Вот какие истории случаются в Медвежьих Сопках. И напрасно кто-то думает, что люди здесь живут скучно и уныло. Просто сегодня такой день, небогатый событиями. Но день еще только разворачивается, — и кто знает, что может произойти.
А пока в селе — тишина. Даже собаки попрятались, как сквозь землю провалились. Словно и существует в Медвежьих Сопках одна-единственная собака, такая запаскуженная и дряхлая, что еле волочит ноги, плетясь за стариком Коравье.
Они идут уже долго, очень долго — Коравье и его собака. Пройдут шагов тридцать — остановятся, постоят, передохнут. Если собака отстает, Коравье оборачивается, говорит ей: «Идем, идем. — И качает головой. — Совсем старая стала…»
Острый, удушливый запах дозревающего в ямах копальгына не тревожит их: Коравье потому, что ему де хочется есть, а собака давно утратила нюх.
Уже три года Коравье не пускался в такую далекую дорогу — от дома до клуба. Он и сегодня остался бы дома, если б не парень с книжками, который сказал, что из района едет начальник. Рыпель тоже начальник, тоже может приехать. Приедет и не зайдет к Коравье, будет жить у председателя, как прошлый раз, и Коравье не увидит его. Поэтому старик сам идет туда, где живет председатель, чтоб увидеть сына Рыпеля и поговорить с ним.
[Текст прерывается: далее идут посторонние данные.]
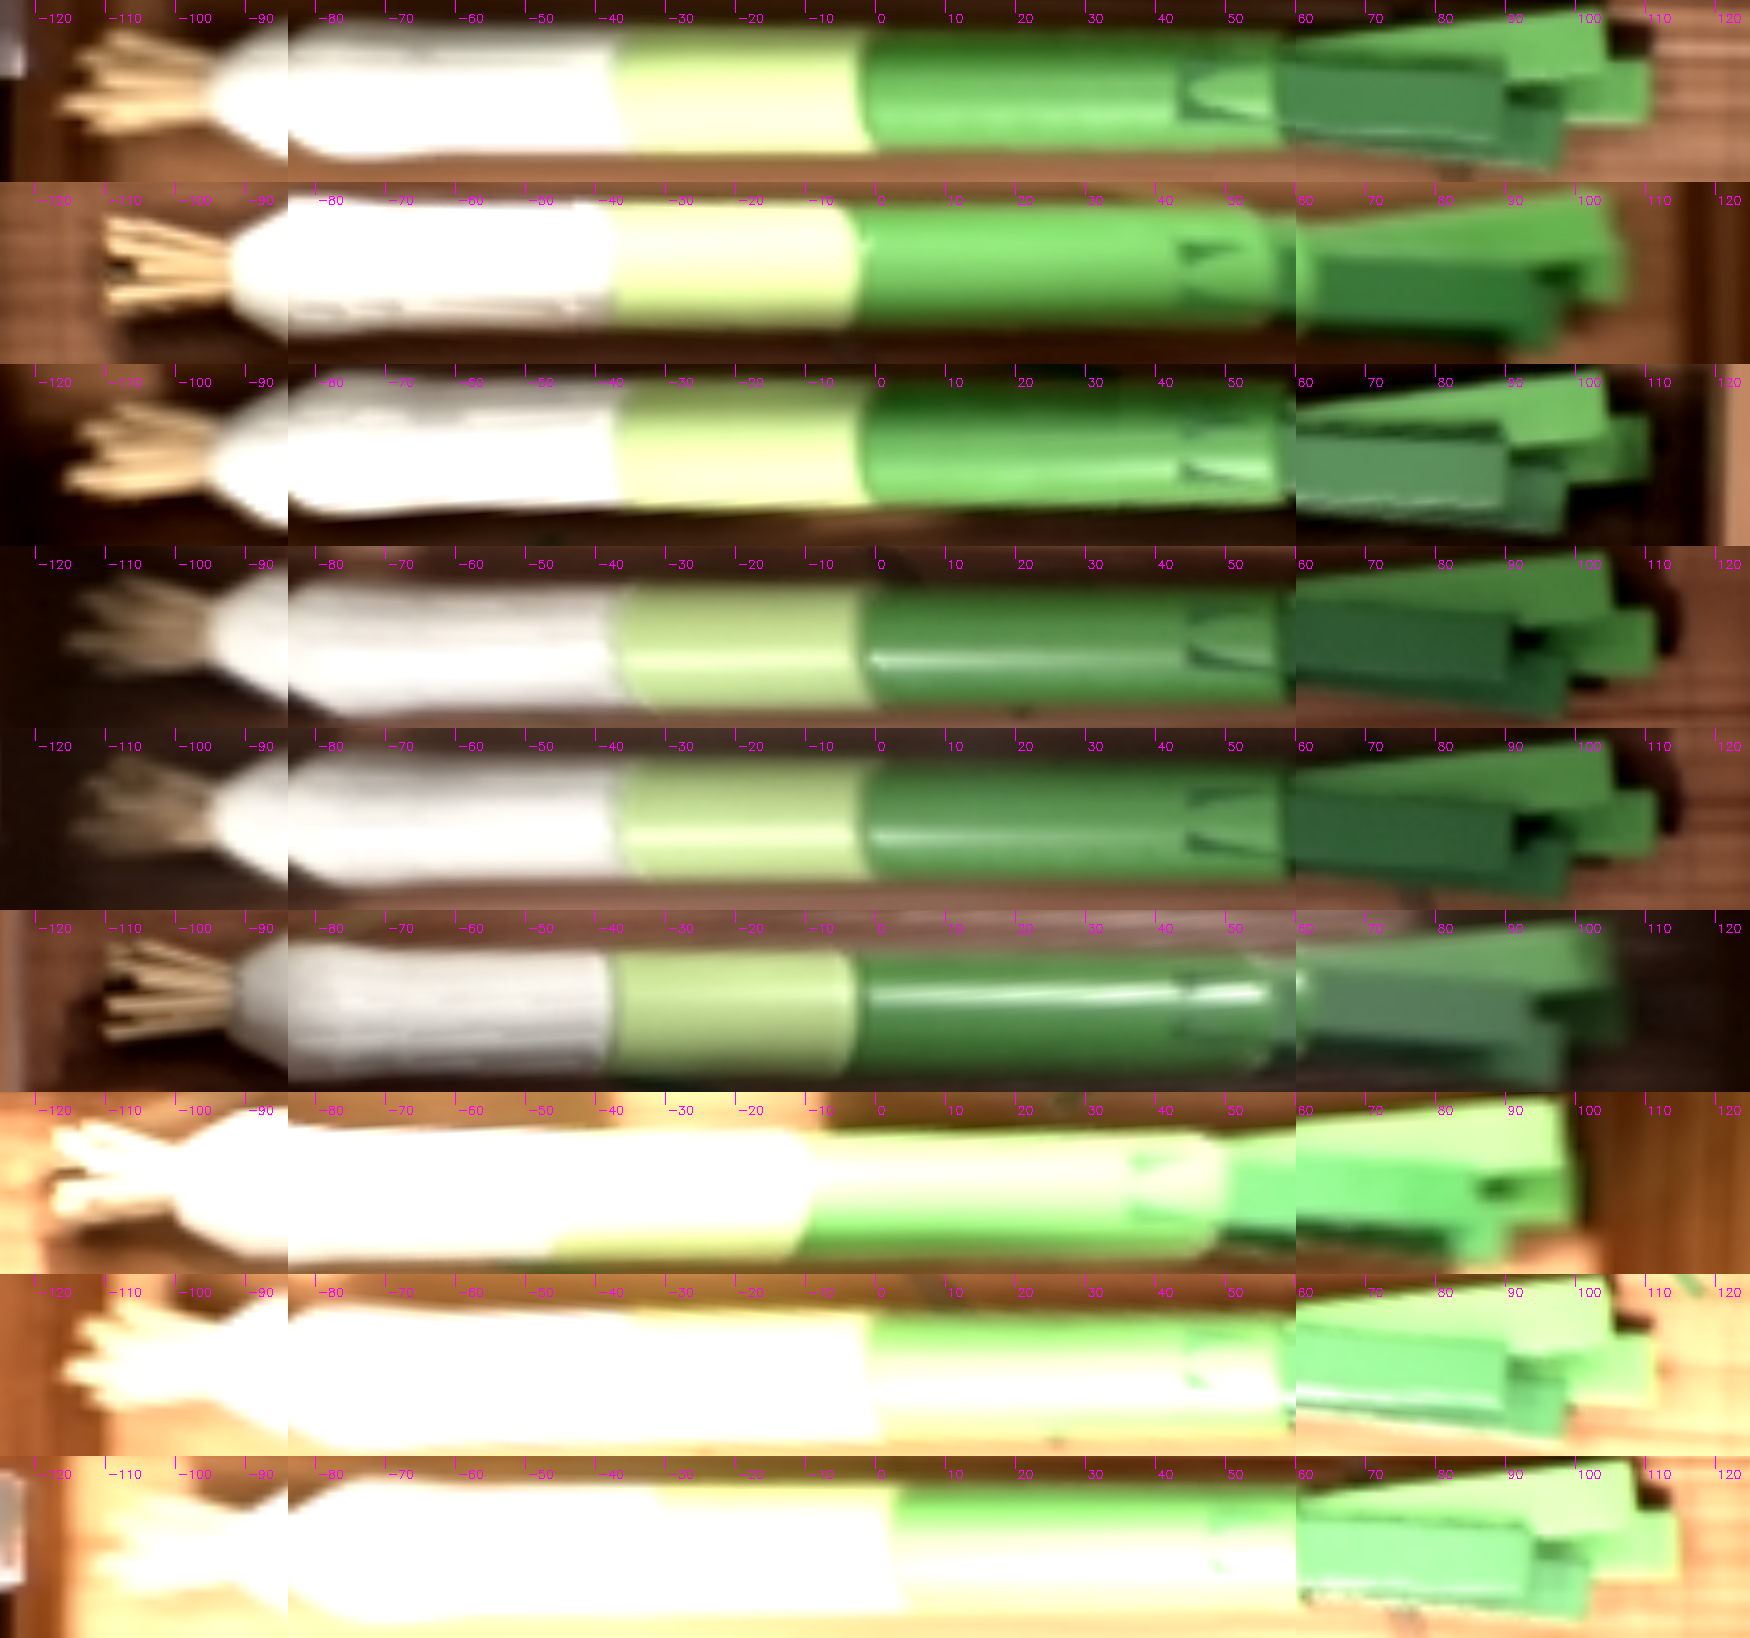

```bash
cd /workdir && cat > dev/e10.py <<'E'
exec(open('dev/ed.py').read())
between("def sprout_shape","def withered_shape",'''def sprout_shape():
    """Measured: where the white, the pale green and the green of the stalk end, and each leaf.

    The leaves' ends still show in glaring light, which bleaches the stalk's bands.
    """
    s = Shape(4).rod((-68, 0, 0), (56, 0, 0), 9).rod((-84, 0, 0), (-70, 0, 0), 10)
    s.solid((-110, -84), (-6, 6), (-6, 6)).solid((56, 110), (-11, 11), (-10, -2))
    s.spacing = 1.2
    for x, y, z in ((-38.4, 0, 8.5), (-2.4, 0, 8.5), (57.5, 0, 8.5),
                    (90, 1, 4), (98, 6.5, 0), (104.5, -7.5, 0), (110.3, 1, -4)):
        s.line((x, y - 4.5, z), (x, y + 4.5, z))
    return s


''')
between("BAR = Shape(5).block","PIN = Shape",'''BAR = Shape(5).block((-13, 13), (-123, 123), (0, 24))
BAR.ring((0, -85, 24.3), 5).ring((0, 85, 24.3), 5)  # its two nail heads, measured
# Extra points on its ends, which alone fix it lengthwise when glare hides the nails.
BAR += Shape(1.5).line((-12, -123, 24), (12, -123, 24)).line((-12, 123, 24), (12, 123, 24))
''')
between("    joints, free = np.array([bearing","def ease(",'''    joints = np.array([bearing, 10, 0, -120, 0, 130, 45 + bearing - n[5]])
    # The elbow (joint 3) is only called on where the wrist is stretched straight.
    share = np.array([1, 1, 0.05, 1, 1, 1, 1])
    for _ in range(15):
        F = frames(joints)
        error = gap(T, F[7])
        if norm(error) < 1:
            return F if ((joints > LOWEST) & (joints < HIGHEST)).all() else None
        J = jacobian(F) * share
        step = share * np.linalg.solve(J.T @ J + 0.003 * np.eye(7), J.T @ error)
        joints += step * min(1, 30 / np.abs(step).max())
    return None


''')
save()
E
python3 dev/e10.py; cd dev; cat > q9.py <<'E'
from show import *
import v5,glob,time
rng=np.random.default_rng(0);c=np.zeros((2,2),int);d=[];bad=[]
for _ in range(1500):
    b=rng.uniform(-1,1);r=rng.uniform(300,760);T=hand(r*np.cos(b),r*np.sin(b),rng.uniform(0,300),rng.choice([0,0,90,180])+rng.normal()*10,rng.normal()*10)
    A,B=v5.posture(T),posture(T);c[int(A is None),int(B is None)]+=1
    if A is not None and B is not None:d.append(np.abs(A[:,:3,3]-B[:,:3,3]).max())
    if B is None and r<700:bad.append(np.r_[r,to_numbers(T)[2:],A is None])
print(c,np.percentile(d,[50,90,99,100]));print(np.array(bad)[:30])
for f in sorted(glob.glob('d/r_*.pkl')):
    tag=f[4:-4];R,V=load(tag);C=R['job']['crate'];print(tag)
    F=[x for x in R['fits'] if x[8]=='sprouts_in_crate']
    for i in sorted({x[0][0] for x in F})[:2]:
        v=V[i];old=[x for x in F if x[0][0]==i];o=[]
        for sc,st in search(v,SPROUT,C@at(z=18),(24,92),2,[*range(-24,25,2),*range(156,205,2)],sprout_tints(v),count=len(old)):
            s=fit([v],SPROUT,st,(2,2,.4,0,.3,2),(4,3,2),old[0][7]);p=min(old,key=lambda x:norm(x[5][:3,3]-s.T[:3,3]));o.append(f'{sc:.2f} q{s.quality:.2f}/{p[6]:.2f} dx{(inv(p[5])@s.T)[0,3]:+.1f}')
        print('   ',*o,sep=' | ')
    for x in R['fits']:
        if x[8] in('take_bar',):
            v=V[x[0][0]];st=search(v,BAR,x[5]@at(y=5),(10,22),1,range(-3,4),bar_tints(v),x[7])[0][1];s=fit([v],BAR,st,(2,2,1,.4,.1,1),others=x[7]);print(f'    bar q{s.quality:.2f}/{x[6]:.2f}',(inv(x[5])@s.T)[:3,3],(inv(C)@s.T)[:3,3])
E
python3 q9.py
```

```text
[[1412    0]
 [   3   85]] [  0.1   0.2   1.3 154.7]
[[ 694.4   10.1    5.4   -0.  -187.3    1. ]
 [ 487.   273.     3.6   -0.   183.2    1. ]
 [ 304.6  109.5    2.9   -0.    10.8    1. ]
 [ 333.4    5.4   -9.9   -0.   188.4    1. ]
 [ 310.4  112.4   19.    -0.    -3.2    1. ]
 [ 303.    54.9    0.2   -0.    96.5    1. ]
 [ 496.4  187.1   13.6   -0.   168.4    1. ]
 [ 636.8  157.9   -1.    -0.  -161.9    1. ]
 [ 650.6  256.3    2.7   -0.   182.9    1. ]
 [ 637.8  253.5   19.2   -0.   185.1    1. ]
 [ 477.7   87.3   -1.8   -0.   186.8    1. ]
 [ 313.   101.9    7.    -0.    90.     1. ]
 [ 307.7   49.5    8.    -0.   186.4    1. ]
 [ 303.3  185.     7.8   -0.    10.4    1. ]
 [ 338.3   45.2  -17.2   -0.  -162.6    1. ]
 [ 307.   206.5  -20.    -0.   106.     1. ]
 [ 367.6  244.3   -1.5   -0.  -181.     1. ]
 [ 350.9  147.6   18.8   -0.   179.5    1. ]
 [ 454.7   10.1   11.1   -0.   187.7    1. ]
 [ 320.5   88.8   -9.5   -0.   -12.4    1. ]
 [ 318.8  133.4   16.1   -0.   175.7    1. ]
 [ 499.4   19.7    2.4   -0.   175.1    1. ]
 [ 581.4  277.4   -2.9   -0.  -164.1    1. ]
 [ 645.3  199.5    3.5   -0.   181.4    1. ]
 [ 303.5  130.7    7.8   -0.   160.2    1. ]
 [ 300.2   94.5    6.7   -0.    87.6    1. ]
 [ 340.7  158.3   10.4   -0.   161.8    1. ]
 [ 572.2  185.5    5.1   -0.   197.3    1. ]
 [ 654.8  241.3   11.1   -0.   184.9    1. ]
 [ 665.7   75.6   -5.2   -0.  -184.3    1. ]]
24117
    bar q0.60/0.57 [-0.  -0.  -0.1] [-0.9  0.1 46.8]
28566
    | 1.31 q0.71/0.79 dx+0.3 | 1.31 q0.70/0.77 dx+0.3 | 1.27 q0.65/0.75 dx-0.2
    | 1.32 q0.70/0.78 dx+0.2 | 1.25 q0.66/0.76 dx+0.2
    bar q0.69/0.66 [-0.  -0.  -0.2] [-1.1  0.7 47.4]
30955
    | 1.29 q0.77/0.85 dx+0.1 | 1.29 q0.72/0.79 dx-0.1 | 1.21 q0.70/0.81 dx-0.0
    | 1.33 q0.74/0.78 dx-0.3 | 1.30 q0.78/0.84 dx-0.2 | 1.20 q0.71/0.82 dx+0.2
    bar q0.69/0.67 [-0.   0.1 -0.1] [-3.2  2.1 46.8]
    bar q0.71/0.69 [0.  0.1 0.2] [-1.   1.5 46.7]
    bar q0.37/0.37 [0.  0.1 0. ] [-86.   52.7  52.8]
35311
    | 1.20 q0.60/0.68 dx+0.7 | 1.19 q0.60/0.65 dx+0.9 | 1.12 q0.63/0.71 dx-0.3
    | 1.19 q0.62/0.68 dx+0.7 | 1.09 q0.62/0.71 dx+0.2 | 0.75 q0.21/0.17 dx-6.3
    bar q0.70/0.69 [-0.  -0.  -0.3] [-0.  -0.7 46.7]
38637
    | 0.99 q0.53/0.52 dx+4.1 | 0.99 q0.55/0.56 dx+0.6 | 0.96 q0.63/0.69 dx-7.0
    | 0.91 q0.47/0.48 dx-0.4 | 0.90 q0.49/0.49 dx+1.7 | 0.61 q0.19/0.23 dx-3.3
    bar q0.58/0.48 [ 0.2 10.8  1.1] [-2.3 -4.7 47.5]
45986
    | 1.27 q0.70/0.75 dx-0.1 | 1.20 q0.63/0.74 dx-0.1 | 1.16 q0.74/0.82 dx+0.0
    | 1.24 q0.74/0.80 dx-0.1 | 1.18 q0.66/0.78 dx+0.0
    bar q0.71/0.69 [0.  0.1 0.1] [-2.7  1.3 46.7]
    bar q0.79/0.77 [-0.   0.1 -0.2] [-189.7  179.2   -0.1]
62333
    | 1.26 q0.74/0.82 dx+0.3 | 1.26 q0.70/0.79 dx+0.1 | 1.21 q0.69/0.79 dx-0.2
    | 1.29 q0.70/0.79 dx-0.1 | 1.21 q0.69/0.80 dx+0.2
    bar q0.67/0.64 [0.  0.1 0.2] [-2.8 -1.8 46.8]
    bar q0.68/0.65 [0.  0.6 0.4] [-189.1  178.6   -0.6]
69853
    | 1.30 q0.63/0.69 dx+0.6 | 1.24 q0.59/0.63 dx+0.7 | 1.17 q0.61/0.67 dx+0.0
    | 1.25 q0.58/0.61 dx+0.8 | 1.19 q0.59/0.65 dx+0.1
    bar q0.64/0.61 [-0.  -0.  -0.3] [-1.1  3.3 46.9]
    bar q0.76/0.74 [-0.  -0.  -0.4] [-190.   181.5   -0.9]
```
— Иди, иди, старая, — зовет он собаку, снова останавливаясь и поджидая ее.
Он понимает, что собаке тоже тяжела дорога, в которую они пустились, и жалеет ее. Он всегда жалел собак, не бил их и не ругал, потому что знал — собаки защищают людей от злых духов. Если бить их, они не простят: когда человеку настанет время покинуть Эту Землю, собаки искусают его и не пустят его к Верхним людям. Жена Коравье Тынеут уже давно покинула Эту Землю, но никогда не попадет к Верхним людям, потому что била и ругала собак. Теперь Тынеут блуждает где-то по разным землям, и ее грызут собаки…
Во дворе бухгалтера Чарэ была протянута от дома к сараю проволока, на ней висело одеяло, кухлянки и полосатый матрац. Седая женщина, мать Чарэ, колотила палкой по матрацу, выбивая пыль, а дочка Чарэ, черненькая девочка лет десяти, в темном платьице, с пионерским галстуком на шее, колотила другой палкой по одеялу.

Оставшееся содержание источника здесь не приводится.